In a meeting with US Special Representative for Iran Brian Hook, Netanyahu made a dig at Gantz, saying: “We have very important topics to discuss, even ones that can’t wait until after corona.”
Netanyahu’s allies went further. Asked if the prime minister would go to an election if sovereignty does not happen, coalition chairman Miki Zohar responded: “In my estimation, the matter of sovereignty is critical for the prime minister.”
Transportation Minister Miri Regev said sarcastically in a Channel 13 interview: “Gantz didn’t know about sovereignty.” The same channel reported a source close to Netanyahu said that if “Gantz sabotages sovereignty, there will be a painful response.”
According to the coalition agreement, Netanyahu can bring sovereignty to a vote in the Knesset or the cabinet beginning July 1 even if Gantz does not agree to it.
Also Tuesday, Palestinian officials said they are prepared to resume peace negotiations with Israel only after it cancels its plan to apply sovereignty to parts of the West Bank.
Peace talks should be held only through an international peace conference and under the auspices of the UN, the officials told The Jerusalem Post.
Several Palestinian factions, meanwhile, called for protests in the West Bank on Wednesday against the Israeli plan. The factions urged Palestinians to clash with soldiers as part of a “day of rage” in protest against the annexation plan.

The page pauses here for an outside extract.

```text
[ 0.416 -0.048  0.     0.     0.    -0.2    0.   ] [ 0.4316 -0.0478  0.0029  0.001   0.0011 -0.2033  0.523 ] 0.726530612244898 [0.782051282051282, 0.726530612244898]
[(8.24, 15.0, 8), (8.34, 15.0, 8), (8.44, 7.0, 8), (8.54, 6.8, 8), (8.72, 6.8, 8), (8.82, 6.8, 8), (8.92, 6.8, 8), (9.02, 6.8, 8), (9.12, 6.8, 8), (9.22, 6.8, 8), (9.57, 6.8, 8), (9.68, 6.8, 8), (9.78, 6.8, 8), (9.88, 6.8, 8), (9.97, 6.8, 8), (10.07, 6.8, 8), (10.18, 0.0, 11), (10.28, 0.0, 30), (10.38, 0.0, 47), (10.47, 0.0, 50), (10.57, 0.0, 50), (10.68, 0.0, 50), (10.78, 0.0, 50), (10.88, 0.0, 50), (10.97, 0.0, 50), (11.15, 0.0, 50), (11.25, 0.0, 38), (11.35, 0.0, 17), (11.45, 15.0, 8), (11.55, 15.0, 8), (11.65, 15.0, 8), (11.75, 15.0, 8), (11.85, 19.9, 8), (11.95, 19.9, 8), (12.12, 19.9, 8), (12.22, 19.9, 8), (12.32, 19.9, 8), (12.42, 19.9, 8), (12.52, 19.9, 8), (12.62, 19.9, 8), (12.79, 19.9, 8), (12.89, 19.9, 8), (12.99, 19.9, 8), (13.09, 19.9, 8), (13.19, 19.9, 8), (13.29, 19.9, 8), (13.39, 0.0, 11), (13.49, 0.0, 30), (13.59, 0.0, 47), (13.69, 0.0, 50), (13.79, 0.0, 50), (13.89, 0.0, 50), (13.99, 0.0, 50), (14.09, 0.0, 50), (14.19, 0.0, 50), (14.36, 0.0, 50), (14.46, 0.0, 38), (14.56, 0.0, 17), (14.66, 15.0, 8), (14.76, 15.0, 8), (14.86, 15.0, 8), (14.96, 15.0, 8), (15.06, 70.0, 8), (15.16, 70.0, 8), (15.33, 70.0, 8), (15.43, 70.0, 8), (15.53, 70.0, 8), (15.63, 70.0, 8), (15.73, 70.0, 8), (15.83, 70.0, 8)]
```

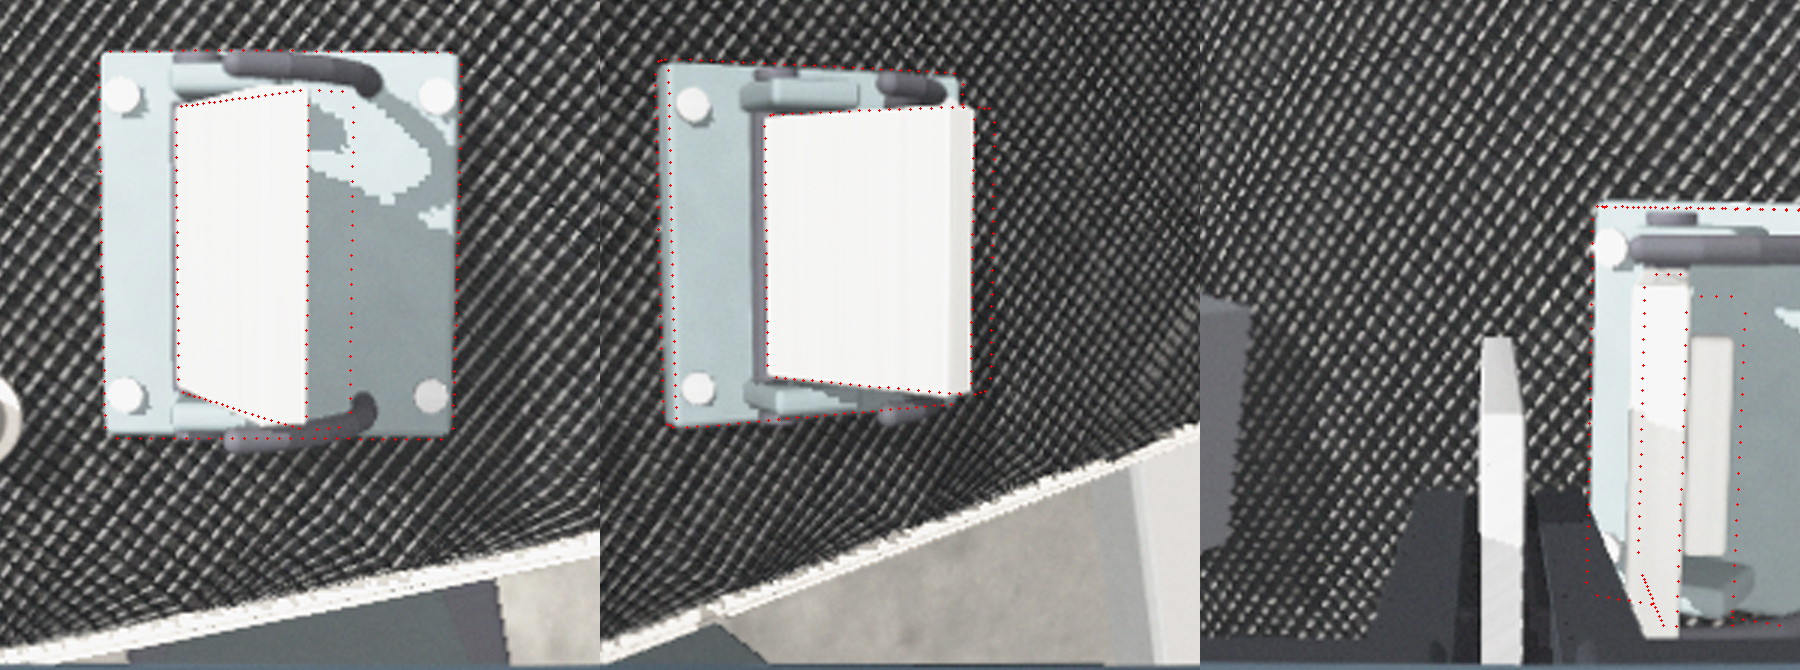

“The Palestinian position remains unchanged and firm,” one official told the Post. “We are calling for an international conference under the umbrella of the UN and with wide participation of international parties on the basis of international legitimacy and the [2002] Arab Peace Initiative.”
The official said it is “premature” to talk about the resumption of any peace process as long as Israel proceeds with its plan to extend its sovereignty to parts of the West Bank.
The Palestinian leadership remains committed at this phase to PA President Mahmoud Abbas’s May 18 decision to renounce all agreements and understandings with Israel and the US administration, another Palestinian official told the Post.
“The US administration has disqualified itself from playing any role in the Middle East peace process because of its blind bias in favor of Israel,” the official said. “That’s why we are now insisting that the UN and other international parties and countries increase their role in the conflict. Our goal is to end US hegemony over the peace process.”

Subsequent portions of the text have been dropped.